Jejak cerita – Daerah Istimewa Yogyakarta (DIY) mencatat prevalensi tertinggi kasus gangguan jiwa berat, khususnya skizofrenia, di seluruh Indonesia. Hal ini mengundang perhatian serius dari Kementerian Kesehatan (Kemenkes) yang berupaya mengidentifikasi penyebab dan mengatasi masalah tersebut. Direktur Kesehatan Jiwa Kemenkes, Imran Pambudi, menjelaskan bahwa situasi ini bisa dipahami sebagai fenomena gunung es, di mana kasus yang terlihat hanyalah bagian kecil dari masalah yang sebenarnya jauh lebih besar dan tersembunyi.
Menurut Imran, fenomena ini dipengaruhi oleh berbagai faktor. Skizofrenia sebenarnya sudah ada di masyarakat sejak lama, namun seringkali tertutup oleh stigma sosial, kurangnya deteksi kasus yang efektif, dan mitos-mitos mengenai gangguan jiwa. “Setelah pandemi Covid-19, peningkatan penggunaan media sosial mempercepat penyebaran informasi tentang kasus-kasus skizofrenia, yang kemudian menjadi viral dan menarik perhatian publik,” ungkap Imran dalam wawancara dengan Tribunnews.com pada Senin, 12 Agustus 2024.

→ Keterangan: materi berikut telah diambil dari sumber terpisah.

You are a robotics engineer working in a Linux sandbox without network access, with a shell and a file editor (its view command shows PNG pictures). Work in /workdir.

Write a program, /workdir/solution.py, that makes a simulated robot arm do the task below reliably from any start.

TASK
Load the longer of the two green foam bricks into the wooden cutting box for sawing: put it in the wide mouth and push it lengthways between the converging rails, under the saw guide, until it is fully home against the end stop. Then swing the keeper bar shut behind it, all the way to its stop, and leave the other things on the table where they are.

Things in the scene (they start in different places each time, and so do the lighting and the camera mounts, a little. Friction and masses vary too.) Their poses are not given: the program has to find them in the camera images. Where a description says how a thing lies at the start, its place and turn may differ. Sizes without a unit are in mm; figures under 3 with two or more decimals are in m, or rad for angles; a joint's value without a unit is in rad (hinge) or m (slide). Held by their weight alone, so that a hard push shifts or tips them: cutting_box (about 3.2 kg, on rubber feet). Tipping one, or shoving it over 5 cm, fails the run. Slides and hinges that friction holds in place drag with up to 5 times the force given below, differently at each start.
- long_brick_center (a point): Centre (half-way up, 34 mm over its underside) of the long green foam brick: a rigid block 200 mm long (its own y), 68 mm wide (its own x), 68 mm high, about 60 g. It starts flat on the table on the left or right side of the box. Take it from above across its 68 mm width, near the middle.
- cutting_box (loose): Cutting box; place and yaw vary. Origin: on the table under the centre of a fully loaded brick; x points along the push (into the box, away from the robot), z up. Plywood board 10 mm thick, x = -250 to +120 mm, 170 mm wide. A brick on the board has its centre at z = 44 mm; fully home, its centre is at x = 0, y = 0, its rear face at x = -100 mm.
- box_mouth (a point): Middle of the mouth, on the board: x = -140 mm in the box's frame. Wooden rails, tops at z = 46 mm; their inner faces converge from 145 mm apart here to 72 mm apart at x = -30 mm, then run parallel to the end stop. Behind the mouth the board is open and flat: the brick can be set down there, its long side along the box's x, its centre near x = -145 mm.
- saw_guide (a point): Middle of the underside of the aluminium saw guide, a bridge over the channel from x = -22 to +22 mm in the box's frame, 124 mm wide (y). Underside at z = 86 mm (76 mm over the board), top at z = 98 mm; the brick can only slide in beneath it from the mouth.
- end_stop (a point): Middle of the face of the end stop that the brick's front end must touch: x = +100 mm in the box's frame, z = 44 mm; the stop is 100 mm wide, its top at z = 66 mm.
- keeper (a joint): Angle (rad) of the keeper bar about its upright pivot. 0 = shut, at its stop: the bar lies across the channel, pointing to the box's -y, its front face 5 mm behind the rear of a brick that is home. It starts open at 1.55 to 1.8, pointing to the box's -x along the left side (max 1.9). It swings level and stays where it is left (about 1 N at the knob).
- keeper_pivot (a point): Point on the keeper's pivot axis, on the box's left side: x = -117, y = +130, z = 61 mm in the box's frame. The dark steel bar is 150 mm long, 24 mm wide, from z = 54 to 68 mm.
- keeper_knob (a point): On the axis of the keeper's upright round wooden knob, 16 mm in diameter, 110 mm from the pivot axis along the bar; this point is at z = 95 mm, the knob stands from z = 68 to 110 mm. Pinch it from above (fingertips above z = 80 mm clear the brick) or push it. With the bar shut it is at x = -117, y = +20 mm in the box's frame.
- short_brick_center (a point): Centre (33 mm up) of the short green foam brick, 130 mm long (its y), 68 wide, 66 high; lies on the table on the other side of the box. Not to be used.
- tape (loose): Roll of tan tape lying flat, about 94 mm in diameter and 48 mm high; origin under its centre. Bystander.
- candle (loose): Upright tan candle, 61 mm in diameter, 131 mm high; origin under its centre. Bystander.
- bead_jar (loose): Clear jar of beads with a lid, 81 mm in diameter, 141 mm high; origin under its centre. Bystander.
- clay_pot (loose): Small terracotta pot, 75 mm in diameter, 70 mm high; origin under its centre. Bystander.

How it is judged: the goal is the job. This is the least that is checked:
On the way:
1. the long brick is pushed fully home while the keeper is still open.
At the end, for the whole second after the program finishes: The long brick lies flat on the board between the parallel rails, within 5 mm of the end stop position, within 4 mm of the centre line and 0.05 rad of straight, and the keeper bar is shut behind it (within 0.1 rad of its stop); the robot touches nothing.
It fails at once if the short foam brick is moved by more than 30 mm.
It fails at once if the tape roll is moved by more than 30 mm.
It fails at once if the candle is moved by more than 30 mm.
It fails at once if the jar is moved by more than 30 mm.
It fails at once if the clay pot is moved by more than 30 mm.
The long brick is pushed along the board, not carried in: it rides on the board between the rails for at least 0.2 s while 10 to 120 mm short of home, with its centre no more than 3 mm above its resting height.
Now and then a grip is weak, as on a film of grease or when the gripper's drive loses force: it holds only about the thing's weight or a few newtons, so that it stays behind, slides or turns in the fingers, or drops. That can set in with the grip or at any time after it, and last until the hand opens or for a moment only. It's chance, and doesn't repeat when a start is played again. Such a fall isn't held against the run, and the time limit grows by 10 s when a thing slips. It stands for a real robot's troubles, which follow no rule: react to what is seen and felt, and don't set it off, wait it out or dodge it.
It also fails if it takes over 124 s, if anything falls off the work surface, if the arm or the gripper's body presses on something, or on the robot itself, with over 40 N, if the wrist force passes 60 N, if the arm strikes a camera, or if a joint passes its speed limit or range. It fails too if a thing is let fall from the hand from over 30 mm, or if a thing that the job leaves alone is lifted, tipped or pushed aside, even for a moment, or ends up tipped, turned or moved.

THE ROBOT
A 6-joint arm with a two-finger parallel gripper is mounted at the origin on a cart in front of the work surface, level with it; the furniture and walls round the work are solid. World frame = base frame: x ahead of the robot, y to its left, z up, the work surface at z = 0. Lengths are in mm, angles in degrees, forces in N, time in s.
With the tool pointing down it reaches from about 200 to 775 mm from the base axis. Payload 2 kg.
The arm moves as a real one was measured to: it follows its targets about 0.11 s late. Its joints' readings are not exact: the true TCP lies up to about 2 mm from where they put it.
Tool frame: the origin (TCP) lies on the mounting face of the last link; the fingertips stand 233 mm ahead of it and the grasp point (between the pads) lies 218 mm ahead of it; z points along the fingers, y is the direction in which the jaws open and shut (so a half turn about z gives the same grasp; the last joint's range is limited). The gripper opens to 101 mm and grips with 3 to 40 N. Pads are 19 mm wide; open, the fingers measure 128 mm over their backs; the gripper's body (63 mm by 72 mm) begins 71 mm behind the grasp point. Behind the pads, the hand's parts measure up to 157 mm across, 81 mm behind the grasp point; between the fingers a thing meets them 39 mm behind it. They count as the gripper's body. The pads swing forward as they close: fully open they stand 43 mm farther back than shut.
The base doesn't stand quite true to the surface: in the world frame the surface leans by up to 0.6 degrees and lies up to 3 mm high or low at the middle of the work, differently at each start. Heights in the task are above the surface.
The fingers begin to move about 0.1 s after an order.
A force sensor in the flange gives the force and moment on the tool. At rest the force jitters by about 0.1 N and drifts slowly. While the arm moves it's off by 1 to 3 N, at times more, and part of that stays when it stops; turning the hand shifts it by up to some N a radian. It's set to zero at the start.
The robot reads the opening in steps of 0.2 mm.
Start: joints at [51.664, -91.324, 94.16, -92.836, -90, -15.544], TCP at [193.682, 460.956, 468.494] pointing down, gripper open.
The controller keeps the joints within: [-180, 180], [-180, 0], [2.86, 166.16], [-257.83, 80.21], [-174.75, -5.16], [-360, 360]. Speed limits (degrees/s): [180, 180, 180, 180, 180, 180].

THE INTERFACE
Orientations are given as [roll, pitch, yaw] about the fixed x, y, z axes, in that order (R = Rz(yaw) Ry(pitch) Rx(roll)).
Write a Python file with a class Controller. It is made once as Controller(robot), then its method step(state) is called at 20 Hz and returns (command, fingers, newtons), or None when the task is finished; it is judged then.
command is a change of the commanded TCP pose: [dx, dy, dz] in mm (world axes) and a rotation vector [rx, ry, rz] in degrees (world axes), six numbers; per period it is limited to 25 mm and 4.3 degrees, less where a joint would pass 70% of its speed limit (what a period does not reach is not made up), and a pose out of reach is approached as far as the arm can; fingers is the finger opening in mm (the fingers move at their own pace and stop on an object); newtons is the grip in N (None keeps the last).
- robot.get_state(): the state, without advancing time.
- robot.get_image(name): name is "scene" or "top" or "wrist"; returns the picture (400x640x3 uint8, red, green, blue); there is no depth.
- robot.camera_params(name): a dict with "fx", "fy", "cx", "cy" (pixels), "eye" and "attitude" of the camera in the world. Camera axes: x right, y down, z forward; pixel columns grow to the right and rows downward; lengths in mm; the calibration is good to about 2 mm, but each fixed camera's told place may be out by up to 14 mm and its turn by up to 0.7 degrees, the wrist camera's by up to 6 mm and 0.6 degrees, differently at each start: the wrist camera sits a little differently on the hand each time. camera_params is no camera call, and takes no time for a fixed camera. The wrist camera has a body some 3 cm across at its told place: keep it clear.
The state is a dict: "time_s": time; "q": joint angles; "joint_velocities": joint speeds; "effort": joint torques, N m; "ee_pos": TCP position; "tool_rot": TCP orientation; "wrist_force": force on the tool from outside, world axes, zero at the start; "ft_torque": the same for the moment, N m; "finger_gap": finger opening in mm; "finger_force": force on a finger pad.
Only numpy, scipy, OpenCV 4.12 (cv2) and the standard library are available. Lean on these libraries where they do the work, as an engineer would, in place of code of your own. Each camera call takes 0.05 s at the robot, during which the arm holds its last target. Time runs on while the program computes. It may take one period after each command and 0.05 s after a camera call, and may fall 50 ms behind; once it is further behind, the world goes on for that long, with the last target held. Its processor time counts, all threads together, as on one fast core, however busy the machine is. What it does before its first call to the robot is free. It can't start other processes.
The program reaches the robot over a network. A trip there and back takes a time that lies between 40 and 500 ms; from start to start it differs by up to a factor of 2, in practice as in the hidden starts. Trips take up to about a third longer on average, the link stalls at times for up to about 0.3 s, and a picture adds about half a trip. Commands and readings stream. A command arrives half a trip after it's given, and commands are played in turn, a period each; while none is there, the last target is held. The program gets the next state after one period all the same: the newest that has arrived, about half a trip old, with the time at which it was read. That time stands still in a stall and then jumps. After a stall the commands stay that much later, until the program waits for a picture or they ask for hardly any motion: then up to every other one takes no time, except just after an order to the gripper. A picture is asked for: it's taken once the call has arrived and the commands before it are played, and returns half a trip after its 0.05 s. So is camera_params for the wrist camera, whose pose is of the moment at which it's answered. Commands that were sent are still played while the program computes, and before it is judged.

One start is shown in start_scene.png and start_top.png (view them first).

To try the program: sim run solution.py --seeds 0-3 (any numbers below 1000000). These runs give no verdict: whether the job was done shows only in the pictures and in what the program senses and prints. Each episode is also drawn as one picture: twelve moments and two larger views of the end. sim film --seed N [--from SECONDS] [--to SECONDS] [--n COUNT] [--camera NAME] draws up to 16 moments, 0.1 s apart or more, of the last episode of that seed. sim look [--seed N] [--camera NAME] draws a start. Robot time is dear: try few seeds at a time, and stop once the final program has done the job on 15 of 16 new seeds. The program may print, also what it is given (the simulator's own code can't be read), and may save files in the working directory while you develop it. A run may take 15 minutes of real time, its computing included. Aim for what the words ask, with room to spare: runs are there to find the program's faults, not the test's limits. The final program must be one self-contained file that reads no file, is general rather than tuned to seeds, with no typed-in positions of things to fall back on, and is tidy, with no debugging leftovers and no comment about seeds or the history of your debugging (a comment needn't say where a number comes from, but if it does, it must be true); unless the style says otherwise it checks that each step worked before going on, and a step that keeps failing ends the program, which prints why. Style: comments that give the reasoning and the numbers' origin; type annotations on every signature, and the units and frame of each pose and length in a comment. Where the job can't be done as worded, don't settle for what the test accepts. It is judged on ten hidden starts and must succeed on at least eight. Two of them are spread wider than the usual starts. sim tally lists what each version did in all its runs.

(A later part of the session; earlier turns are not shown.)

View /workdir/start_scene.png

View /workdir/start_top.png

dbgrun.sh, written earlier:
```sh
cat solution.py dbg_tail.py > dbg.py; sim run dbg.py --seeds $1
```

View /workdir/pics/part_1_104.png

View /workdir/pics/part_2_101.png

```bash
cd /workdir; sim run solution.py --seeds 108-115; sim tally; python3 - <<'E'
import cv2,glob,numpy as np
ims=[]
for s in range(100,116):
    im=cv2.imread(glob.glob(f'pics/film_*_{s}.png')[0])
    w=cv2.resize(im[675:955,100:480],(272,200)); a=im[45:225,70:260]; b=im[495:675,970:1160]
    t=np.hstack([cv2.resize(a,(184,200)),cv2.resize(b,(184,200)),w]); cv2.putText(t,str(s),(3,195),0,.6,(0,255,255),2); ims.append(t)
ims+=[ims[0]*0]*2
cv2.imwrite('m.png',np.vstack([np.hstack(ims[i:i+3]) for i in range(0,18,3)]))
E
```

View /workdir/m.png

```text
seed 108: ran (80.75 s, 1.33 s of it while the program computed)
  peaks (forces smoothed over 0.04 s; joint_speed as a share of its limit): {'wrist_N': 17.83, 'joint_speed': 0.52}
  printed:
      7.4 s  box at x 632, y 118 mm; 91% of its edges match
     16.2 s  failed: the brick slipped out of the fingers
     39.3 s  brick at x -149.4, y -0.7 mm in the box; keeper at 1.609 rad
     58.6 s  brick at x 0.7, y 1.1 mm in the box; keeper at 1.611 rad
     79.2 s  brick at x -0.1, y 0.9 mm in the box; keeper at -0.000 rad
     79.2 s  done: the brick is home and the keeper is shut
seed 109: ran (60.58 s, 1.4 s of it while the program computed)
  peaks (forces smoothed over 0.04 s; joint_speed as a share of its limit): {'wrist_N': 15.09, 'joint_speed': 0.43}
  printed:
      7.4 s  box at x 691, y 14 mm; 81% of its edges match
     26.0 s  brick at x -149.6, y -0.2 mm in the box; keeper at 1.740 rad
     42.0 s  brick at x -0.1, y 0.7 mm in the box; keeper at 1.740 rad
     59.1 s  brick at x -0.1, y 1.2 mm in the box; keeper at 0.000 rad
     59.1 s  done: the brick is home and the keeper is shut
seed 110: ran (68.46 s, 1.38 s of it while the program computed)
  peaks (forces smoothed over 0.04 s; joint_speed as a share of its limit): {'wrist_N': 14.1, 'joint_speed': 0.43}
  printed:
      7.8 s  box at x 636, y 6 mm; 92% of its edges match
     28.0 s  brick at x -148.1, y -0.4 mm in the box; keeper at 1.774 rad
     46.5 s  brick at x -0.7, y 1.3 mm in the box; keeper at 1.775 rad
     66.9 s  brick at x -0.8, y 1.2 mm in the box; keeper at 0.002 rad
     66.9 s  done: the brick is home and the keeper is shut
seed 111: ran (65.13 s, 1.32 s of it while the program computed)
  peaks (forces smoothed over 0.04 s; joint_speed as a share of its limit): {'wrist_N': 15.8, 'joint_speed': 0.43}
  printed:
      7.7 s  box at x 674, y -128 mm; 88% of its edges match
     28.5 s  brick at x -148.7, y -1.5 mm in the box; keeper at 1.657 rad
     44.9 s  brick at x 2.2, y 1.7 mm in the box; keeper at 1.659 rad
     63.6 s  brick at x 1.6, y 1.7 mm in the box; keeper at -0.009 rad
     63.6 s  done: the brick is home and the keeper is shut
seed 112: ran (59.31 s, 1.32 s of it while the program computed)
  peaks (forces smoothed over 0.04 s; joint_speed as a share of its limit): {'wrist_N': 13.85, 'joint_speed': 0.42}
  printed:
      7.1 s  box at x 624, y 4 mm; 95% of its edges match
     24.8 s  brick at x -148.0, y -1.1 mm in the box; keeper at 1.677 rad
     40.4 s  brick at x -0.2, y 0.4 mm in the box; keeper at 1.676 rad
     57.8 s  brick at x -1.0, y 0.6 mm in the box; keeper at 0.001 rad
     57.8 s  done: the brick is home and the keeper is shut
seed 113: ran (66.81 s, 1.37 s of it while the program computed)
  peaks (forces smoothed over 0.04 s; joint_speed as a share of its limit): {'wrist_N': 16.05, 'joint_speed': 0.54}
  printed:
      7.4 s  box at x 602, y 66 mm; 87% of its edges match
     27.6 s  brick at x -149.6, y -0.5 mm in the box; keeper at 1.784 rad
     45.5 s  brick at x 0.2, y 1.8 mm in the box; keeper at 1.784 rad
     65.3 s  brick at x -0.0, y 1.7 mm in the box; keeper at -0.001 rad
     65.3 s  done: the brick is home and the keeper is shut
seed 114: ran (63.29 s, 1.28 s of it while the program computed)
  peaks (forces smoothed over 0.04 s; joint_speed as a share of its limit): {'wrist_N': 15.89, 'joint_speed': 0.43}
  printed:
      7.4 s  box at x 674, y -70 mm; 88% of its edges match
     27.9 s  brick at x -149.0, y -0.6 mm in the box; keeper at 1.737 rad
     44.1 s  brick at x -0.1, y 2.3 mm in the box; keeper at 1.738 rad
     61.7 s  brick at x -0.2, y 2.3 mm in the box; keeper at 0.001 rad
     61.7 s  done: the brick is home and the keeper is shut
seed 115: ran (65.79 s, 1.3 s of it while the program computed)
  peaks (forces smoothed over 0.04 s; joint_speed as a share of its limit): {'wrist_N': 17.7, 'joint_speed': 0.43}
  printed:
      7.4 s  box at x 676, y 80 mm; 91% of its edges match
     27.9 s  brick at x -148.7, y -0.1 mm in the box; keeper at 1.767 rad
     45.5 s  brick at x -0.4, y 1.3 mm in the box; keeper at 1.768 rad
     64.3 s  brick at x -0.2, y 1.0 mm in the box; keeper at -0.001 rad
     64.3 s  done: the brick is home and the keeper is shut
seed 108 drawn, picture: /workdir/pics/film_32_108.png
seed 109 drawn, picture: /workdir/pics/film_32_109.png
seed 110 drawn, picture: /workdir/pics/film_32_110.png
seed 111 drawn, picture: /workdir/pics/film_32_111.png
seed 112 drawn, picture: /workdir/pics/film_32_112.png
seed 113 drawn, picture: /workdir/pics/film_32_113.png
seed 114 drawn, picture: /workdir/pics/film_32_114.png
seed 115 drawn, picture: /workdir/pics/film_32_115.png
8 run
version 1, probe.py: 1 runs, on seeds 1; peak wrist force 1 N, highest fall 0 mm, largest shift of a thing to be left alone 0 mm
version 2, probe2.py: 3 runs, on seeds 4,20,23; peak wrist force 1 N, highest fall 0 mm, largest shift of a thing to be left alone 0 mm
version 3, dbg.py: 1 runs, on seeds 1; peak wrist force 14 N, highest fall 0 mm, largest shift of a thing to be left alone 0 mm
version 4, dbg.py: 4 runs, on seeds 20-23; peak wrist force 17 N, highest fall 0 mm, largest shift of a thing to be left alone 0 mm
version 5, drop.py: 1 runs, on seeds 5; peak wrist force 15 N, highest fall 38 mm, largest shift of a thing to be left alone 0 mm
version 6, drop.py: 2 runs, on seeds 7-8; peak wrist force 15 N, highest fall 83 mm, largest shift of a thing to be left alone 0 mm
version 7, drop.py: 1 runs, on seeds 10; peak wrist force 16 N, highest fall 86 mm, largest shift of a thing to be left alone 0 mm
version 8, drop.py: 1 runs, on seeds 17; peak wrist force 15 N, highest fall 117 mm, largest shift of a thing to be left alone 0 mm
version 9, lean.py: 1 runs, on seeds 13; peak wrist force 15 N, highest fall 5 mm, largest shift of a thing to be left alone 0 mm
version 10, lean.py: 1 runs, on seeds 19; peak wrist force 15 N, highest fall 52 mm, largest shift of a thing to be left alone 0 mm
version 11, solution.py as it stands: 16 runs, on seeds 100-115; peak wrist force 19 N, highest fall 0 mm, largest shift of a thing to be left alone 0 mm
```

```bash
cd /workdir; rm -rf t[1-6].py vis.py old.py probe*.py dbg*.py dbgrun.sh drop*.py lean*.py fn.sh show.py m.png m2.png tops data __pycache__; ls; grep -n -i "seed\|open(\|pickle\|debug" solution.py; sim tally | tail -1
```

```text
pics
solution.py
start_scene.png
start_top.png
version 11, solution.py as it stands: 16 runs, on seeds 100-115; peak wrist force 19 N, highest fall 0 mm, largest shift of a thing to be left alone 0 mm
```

“Baca juga: Penggunaan Handphone Berlebihan, Dampak terhadap Kesuburan”
Salah satu tantangan utama adalah Durasi Psikosis yang Tidak Diobati (DUP), di mana penderita seringkali mengalami gejala awal seperti halusinasi atau waham namun belum mendapatkan penanganan medis. Banyak keluarga menganggap gejala tersebut sebagai masalah mistik atau gaib, sehingga mereka lebih memilih mencari bantuan dari orang pintar daripada membawa pasien ke fasilitas kesehatan. Rata-rata, pasien skizofrenia baru mendapatkan perawatan medis setelah dua tahun mencari alternatif, atau hampir 20 bulan DUP.
Menanggapi kondisi ini, Kemenkes telah melaksanakan berbagai upaya untuk mengurangi kasus skizofrenia dan gangguan jiwa berat lainnya. Langkah-langkah tersebut meliputi peningkatan literasi masyarakat mengenai kesehatan jiwa, pelatihan bagi tenaga kesehatan, dan penyediaan obat psikofarmaka yang memadai di puskesmas. “Peningkatan literasi masyarakat dan akses ke layanan kesehatan sangat penting. Kami juga fokus pada pelatihan tenaga kesehatan untuk memastikan mereka siap menghadapi dan menangani kasus gangguan jiwa,” jelas dr. Imran.
“Simak juga: Kekerasan Terhadap Bayi dan Balita Lagi Marak”
Pada Juni 2024, Kemenkes merilis data terbaru mengenai prevalensi gangguan jiwa psikosis atau skizofrenia di Indonesia. Data dari Survei Kesehatan Indonesia (SKI) 2023 menunjukkan bahwa Yogyakarta merupakan provinsi dengan tingkat prevalensi tertinggi. Dengan 9,3 persen dari rumah tangga di wilayah ini memiliki anggota keluarga yang menunjukkan gejala gangguan jiwa psikosis atau skizofrenia.
Dengan adanya data dan pemahaman yang lebih baik tentang prevalensi skizofrenia di Yogyakarta. Kemenkes berkomitmen untuk terus memperbaiki strategi penanganan dan pencegahan gangguan jiwa berat. Melalui peningkatan kesadaran, aksesibilitas layanan kesehatan, dan pelatihan tenaga medis. Diharapkan kasus-kasus skizofrenia dapat diidentifikasi lebih dini dan ditangani dengan lebih efektif, mengurangi dampak sosial dan kesehatan yang ditimbulkan.